In this Snapshot, we make salient some of the persistent issues surrounding exclusion, as well as how we measure exclusion, in digital finance research. We present these insights to sensitize researchers and practitioners to the complexities and significance of these dynamics, inviting them to explore how the diverse variables of exclusion ultimately affect how marginalized groups experience outcomes.

Current insights

Early adopters are not the excluded

Designing digital finance products and services for marginalized, excluded groups is challenging. Considering the numerous barriers to accessing and using digital finance, designing for the inverse of excluded groups — banked, educated, tech-savvy, usually male individuals with higher social statuses — is much easier. Consequently, these included segments of society have tended to be the first to adopt and use digital finance in the majority of less developed markets.1 For example, a 2012 survey of Ugandan households found that mobile technologies and mobile money services were predominantly used by males with a secondary education or higher who were of prime working age.2 More recently, a 2017 survey on Kenyan digital borrowers highlighted that digital credit appeals to younger customers who tend to be male, urban, and relatively highly educated.3 Although (as discussed in Snapshot 2) there has been trickle down in uptake over time, this profile of early adopters is common, especially in the nascent stages of market development.4

These adoption trends can be explained by Everett M. Rogers’ 1964 “Diffusion of Innovation” theory in which he explains how ideas and technology spread from “early adopters” to later adopters and finally “laggards” — the last group to adopt an innovation.5 Rogers describes laggards as traditionalists who tend to be of low social status and low financial liquidity and are among the as oldest portion of adopters.6 His portrayal of late adopters shares many of the characteristics of excluded populations in low-income and less developed markets. Based on this understanding of adoption, the challenge is that financial inclusion will not come from the first 20% of a population who adopt and use these services; full financial inclusion will have been achieved only when the last 20% get on-board.

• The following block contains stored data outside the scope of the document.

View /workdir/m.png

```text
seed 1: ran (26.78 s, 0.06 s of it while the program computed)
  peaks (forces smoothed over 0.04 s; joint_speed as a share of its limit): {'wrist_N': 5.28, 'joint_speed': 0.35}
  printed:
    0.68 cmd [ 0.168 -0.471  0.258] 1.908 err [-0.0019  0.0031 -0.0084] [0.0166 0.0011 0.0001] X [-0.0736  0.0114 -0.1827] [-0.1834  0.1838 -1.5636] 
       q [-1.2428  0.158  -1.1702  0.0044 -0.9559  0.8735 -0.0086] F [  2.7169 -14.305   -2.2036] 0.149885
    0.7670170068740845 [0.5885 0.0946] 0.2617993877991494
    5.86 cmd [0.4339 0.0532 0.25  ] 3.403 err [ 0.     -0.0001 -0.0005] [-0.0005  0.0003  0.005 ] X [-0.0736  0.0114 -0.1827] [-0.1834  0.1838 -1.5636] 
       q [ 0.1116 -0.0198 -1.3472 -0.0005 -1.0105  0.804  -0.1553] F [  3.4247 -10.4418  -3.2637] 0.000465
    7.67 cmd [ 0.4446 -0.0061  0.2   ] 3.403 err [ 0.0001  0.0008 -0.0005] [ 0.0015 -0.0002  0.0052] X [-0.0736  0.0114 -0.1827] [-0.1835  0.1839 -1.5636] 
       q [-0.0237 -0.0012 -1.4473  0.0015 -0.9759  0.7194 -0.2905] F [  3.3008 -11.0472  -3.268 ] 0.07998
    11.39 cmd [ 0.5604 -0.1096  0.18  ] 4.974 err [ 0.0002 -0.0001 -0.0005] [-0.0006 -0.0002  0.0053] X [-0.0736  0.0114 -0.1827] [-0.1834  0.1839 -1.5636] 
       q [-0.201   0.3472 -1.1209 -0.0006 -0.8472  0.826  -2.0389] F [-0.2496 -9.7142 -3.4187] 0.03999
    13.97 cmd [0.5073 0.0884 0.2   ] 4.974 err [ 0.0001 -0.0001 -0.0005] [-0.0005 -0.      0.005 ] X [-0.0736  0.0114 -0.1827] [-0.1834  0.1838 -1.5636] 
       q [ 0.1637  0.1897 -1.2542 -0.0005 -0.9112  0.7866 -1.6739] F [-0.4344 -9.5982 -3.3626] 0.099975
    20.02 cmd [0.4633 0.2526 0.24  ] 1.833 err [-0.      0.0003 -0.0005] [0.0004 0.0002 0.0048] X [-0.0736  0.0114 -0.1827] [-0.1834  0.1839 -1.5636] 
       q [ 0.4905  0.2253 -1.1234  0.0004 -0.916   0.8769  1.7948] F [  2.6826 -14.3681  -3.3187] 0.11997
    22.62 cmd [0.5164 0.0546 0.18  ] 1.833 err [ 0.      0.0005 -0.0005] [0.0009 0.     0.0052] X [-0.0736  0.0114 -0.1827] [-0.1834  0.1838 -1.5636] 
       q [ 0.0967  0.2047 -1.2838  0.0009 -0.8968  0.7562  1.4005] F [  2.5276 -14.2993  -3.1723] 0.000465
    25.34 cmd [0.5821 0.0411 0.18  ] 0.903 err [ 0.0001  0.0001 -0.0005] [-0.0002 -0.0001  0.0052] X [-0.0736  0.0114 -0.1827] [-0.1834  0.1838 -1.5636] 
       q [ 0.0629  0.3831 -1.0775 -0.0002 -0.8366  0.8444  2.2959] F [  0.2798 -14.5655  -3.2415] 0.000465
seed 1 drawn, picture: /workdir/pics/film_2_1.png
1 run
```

Unpacking the dynamics of exclusion

One approach to thinking about inclusion and exclusion, and targeting impacts within marginalized populations, is to think about the differential impacts of uptake and use of digital financial services. Looking at the differential impacts of digital financial services moves beyond a presumption of linear, universal impact of a technology to look at the ways in which various factors — such as age, literacy, gender, geography, and language — might influence the extent to which a given technology has an “impact” on the user. Interaction occurs when the effect of an independent variable on a dependent variable differs across different levels of a moderating variable (Figure 1), that is, when use of a digital credit product’s effect on an outcome like “growth of business assets” is heightened or reduced depending on the age, education level, etc. of the client.

Moderation effects

Figure 1: Moderation effects
Adapted from Anderson et al. 2014

A robust community of researchers is working with these concepts, and some readers might want to refer to texts on the ideas of interaction effects, moderating variables, or non-linear impacts.7 Even without these advanced texts or specialized terms, however, we can explore the differential impacts of our theories of change, or narratives around how the technologies we build, impact the populations we wish to work with. As this field of inquiry matures and we learn more about the problems we wish to solve, researchers and developers must identify and define the relevant and meaningful interaction effects of relationships between independent and dependent variables in order to make further progress.8

Be wary of any presumption of universal impact

The easiest, and perhaps most pervasive, narrative around the impact of technologies on a given population is a variant on the notion that a rising tide lifts all boats. In digital financial services, this generalized understanding assumes that the people adopting technology late in the game will respond to it in the same way and garner the same impacts as those who adopted a technology earlier. That is, digital finance providers too often assume there is little difference between being the first micro-enterprise on the block to use mobile payments and being the last.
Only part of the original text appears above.